3878de « Interiors/Motels », par Todd Hido : Alec Soth, Joel Sternfeld, Todd Hido, Stephen Shore, PL diCorcia: Il pourrait y avoir une exposition entière (et cela a probablement été le cas) consacrée aux images de motels américains prises par de grands photographes américains. Il y a quelque chose d'uniquement américain dans ce motel : il témoigne de la nature éphémère de l'Amérique elle-même, rendue possible et encouragée par nos routes et nos autoroutes. Mais ils me rappellent aussi l'immensité, l'inconnaissabilité de ce pays : ces jours-ci, chaque fois que j'en croise un, je me demande toujours :Qu'y a-t-il derrière ces rideaux ? Combien de vies ne connaîtrons-nous jamais ? Combien d’histoires impossibles ont traversé ces pièces et sont allées ailleurs, sans jamais être trouvées, sans jamais être entendues ?Ce sont ces questions qui rendent possible la vie de Jude, et c'est l'une des raisons pour lesquelles je considère ce livre, et un récit, qui ne pourrait se dérouler que dans ce pays.

Comme les lecteurs du livre le savent, une partie importante de l’enfance de Jude se déroule dans des chambres de motel. Beaucoup de mes souvenirs d’enfance importants impliquent également des motels ; ma famille déménageait fréquemment et nous traversions souvent le pays en voiture, allant d'un endroit à un autre. Je me souviens encore de la tristesse particulière de ces bâtiments à un ou deux étages, généralement directement à la sortie de l'autoroute, et du sentiment particulier de suspension - même si, bien sûr, je n'aurais pas pu l'exprimer à l'époque - que vous ressentiez en séjournant. en un. Nous arrivions dans un motel tard dans la soirée, et mon frère et moi devions nous asseoir immobiles sur l'un des lits pendant que ma mère conduisait dans la petite demi-ville dans laquelle nous nous étions arrêtés, à la recherche d'une épicerie à acheter. du pain et du beurre de cacahuète pour notre dîner. Je n'ai jamais oublié cette sensation : la sensation du couvre-lit en polyester à motifs assorti aux rideaux, ou de la moquette verte portée brillante par des centaines de pieds ; ou la vue de la télévision boulonnée au mur ; ou le bruit, comme celui d'une rivière, de voitures filant sur la route à quelques centaines de mètres seulement ; ou l'attente que je ressentais alors que nous attendions que ma mère revienne avec notre nourriture. Nous étions bien soignés et protégés, et il n'a jamais été question qu'elle revienne vers nous, mais je me souviens de ce moment comme d'un moment creux et vide ; c'était une sensation que je savais que Jude ressentirait aussi bien alors qu'il attendait seul dans sa chambre que son tuteur, frère Luke, revienne vers lui.

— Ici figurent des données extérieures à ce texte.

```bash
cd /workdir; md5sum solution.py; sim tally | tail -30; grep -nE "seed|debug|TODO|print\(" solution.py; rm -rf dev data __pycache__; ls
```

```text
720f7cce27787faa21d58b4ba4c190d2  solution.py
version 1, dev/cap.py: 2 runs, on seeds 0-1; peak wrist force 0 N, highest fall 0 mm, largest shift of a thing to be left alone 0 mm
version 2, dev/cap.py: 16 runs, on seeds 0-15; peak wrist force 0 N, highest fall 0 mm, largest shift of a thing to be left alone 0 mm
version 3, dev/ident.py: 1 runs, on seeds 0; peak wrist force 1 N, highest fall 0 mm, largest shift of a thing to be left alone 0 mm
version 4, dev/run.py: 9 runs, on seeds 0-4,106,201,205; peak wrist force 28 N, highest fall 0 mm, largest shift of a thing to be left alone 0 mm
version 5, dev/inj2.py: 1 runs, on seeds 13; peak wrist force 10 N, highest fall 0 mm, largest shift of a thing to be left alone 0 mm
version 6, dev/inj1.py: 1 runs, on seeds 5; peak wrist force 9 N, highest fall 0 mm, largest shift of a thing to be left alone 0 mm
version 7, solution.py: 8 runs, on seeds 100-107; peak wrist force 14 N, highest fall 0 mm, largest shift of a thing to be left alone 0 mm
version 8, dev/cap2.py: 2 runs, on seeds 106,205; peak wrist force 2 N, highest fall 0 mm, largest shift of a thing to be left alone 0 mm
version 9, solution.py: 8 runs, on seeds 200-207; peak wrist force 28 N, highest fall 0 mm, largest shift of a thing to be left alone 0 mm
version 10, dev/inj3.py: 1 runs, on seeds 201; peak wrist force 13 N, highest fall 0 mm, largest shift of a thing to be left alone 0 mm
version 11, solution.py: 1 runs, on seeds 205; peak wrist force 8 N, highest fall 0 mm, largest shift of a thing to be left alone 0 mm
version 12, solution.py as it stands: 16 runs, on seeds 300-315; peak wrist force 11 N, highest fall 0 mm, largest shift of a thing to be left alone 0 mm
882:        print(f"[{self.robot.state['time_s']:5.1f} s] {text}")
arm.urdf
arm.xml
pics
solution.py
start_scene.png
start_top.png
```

Les sœurs brunes, de Nicholas Nixon, 1975-présent: JB, l'un des personnages du livre, est un artiste, mais avant d'en faire un peintre figuratif, je l'imaginais comme un photographe, dont l'œuvre serait constituée de deux séries simultanées documentant la vie de ses trois amis. L'une de ces séries serait composée de centaines de « moments trouvés » informels et semi-reportoriaux : visuellement, je pensais qu'ils ressembleraient à un mash-up entre Tina Barney et Nan Goldin. Sa deuxième série, « The Boys » (j'ai gardé le nom mais je l'ai appliqué à autre chose), serait un portrait annuel en noir et blanc de lui-même avec ses amis, toujours posés dans le même ordre, photographié sur un fond homogène.

Il est vite devenu évident qu’aucune de ces solutions ne fonctionnerait. Le premier ne fonctionnerait pas en raison du temps qu'il faudrait à JB pour le réaliser et du caractère invasif du projet lui-même : tous les personnages ont une vie bien remplie, souvent itinérante, et Jude en particulier ne tolérerait jamais une telle une violation de son temps et de son espace. La seconde n'allait pas fonctionner car il s'agissait d'une arnaque directe de la série « The Brown Sisters » de Nicholas Nixon, pour laquelle Nixon a photographié sa femme, Bibi, et ses trois sœurs – toujours dans le même arrangement – ​​chaque année depuis 1975. Collectivement, les photographies sont aussi graves, émouvantes et effrayantes qu’on pourrait s’y attendre : elles illustrent parfaitement l’impitoyabilité du temps et la miséricorde de l’amour.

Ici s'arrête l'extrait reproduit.